Honorer Hanya Curhat Minta jadi PPPK, Jangan Dibikin Tambah Susah

Guru honorer dari Bengkulu Rerissa menangis tersedu-sedu di depan pimpinan dan anggota Komisi X DPR RI, Senin (14/7). -Foto: Tangkapan layar YouTube Komisi X DPR RI-
JAKARTA.RADARLEBONG.BACAKORAN.CO - Anggota Komisi X DPR RI Erna Sari Dewi menekankan curahan hati (curhat) guru honorer dari Bengkulu bernama Rerissa dalam Rapat Dengar Pendapat Umum (RDPU) Komisi X DPR RI pada Senin (14/7) harus direspons dengan menghadirkan solusi yang substansial.
Ramai diberitakan, Rerissa yang merupakan pengurus Ikatan Pendidik Nusantara (IPN) Provinsi Bengkulu menangis saat RDPU bersama Komisi X DPR RI di Senayan, Jakarta, Senin (14/7).
Keseharian, Rerissa mengajar di SMKN 4 Kepahiang, Kabupaten Kepahiang, Provinsi Bengkulu.
Sembari menangis, saat itu Redissa menyampaikan bahwa banyak non-ASN sudah mengabdi lebih dari 2 tahun yang mestinya masuk kategori honorer database BKN, tetapi dalam pengumuman kelulusan PPPK tahap 2 malah mendapat kode R4.
R4 (tanpa L) merupakan kode untuk honorer non-database BKN yang dinyatakan tidak mendapatkan formasi PPPK 2024 alias tidak lulus seleksi. Adapun honorer database BKN mendapatkan kode R3.
Dalam RDPU tersebut, Rerissa juga menyampaikan kondisi kesejahteraan guru honorer, termasuk menyebutkan jumlah honor yang dinilainya tidak manusiawi.
Pada kesempatan tersebut, Rerissa juga menyebut besaran gaji honorer yang tidak layak.
Ada yang mendapat gaji hanya Rp 30 ribu per jam. Jika dalam satu bulan mengajar 18 jam, dikalikan Rp 30 ribu, berarti Rp540 ribu.
Anggota Komisi X DPR RI Erna Sari Dewi mengaku prihatin setelah mengetahui gaji honorer.
“Saya sangat prihatin mendengar ada guru honorer yang digaji dengan angka seperti itu.
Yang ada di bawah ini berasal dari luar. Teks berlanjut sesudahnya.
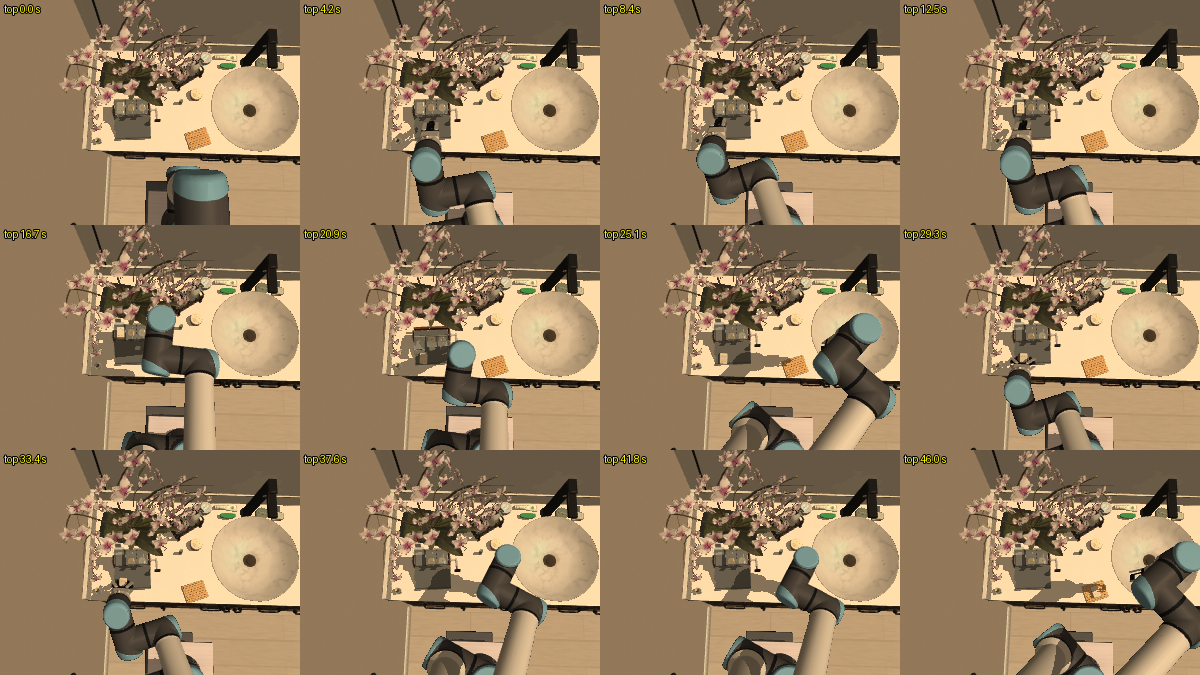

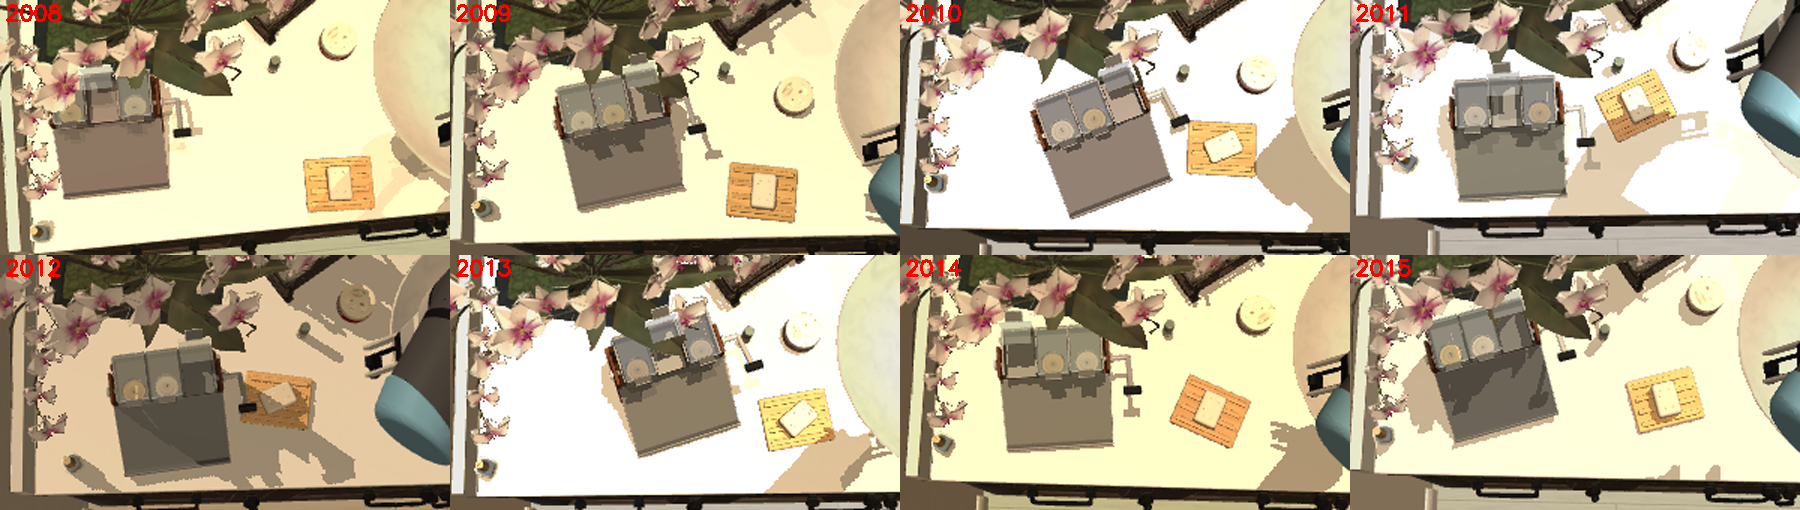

Ini adalah gambaran keresahan di lapangan yang perlu ditindaklanjuti dan dicari solusinya,” ujar Erna dalam keterangannya di Jakarta, Sabtu (19/7).
Erna juga menanggapi langkah Pemprov Bengkulu yang melakukan pemanggilan guru tersebut untuk klarifikasi.
Erna menekankan pemanggilan terhadap guru honorer yang menyampaikan aspirasinya di forum resmi DPR RI harus dilakukan dalam semangat mendengarkan dan bagaimana duduk bersama mencari solusi, bukan menghukum.
“Hidup mereka sudah cukup sulit. Jangan dibikin tambah susah hanya karena mereka bersuara. Kalau ada yang tidak tepat, mari kita benahi bersama. Yang penting semangatnya adalah perbaikan ke depan, bukan mencari-cari kesalahan mereka,” ujarnya.
Erna menyatakan bahwa persoalan ini seharusnya menjadi momentum refleksi bersama, khususnya bagi pemerintah pusat dan daerah, bahwa negara masih belum mampu memberikan penghargaan yang layak atas jasa para guru honorer.